Written By Mary C. Earle

Practice Note

Meditation: <listen>

So mortals ate the bread of angels;
He provided for them food enough.
—Psalm  78:25

When the Israelites found themselves in the wilderness of Sinai, God gave them a kind of bread called manna for food. The manna would last only for a day, and it appeared as frost on the ground. Food for the journey. Food for the day. Food that was sufficient for their needs.

I am one who likes to know I have enough food for several days, if not for a week—whether that is food for the table or food for the spirit. I have trouble believing that if I have food for one day, there will be food again the following day.

When our son Bryan was diagnosed with brain cancer, we learned to cherish food for the day. Initially, that food looked like good post operative reports. And then it began to look like diminished swelling and good response to radiation. Later it looked like Bryan’s happy participation in speech therapy and his steadily returning strength.

Then one day the cancer returned. We were in new territory. We had no map and we were completely out of hope, out of strategies to live with the cancer’s return. Bryan himself gave us the food, the manna that was enough. Later there would be days when we, his dear friends and family, gave him the manna. Food sufficient for the day. Bread of hope, bread of life, bread of love—shared and received as we all lived with illness.
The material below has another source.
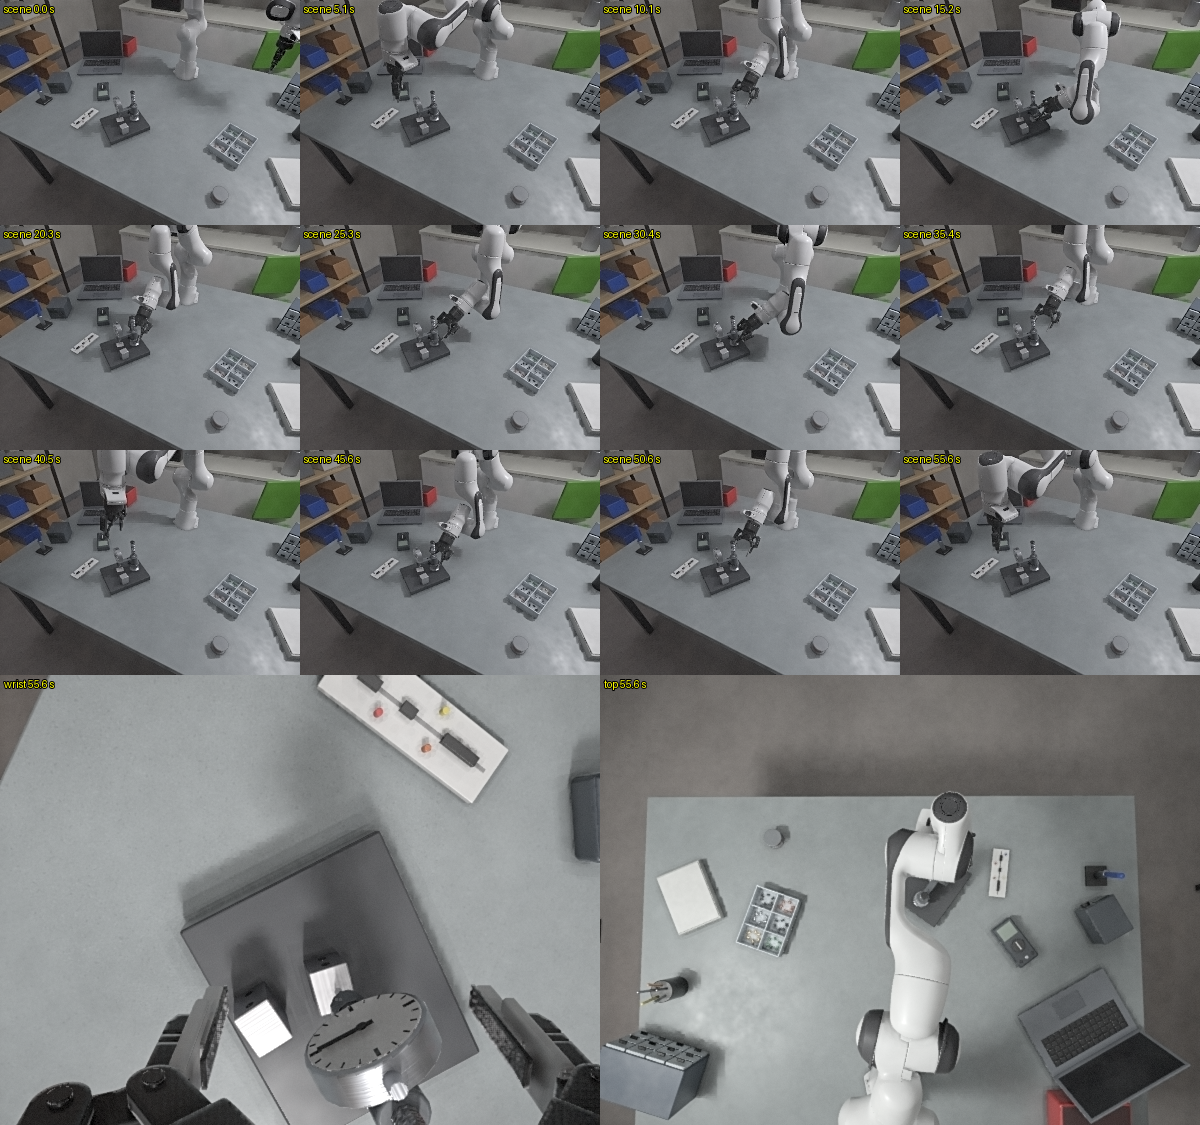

O Christ, You are our bread and our sustenance. Grant me the grace this day to receive the bread of life and the food of hope that you offer. And may I share this bread with those I meet along the way. Amen.

 

Practice: <listen>

What kind of “bread” do you need this day? Bread of friendship? Bread of solitude? Bread of reassurance? Bread of nutrition? Reflect on what kind of manna you need right now, in this present moment. Write a prayer asking for what you need, and also remembering all those who have that same need this day.


Reference Note: All  psalms are taken from the psalter in The Book of Common Prayer, 1979.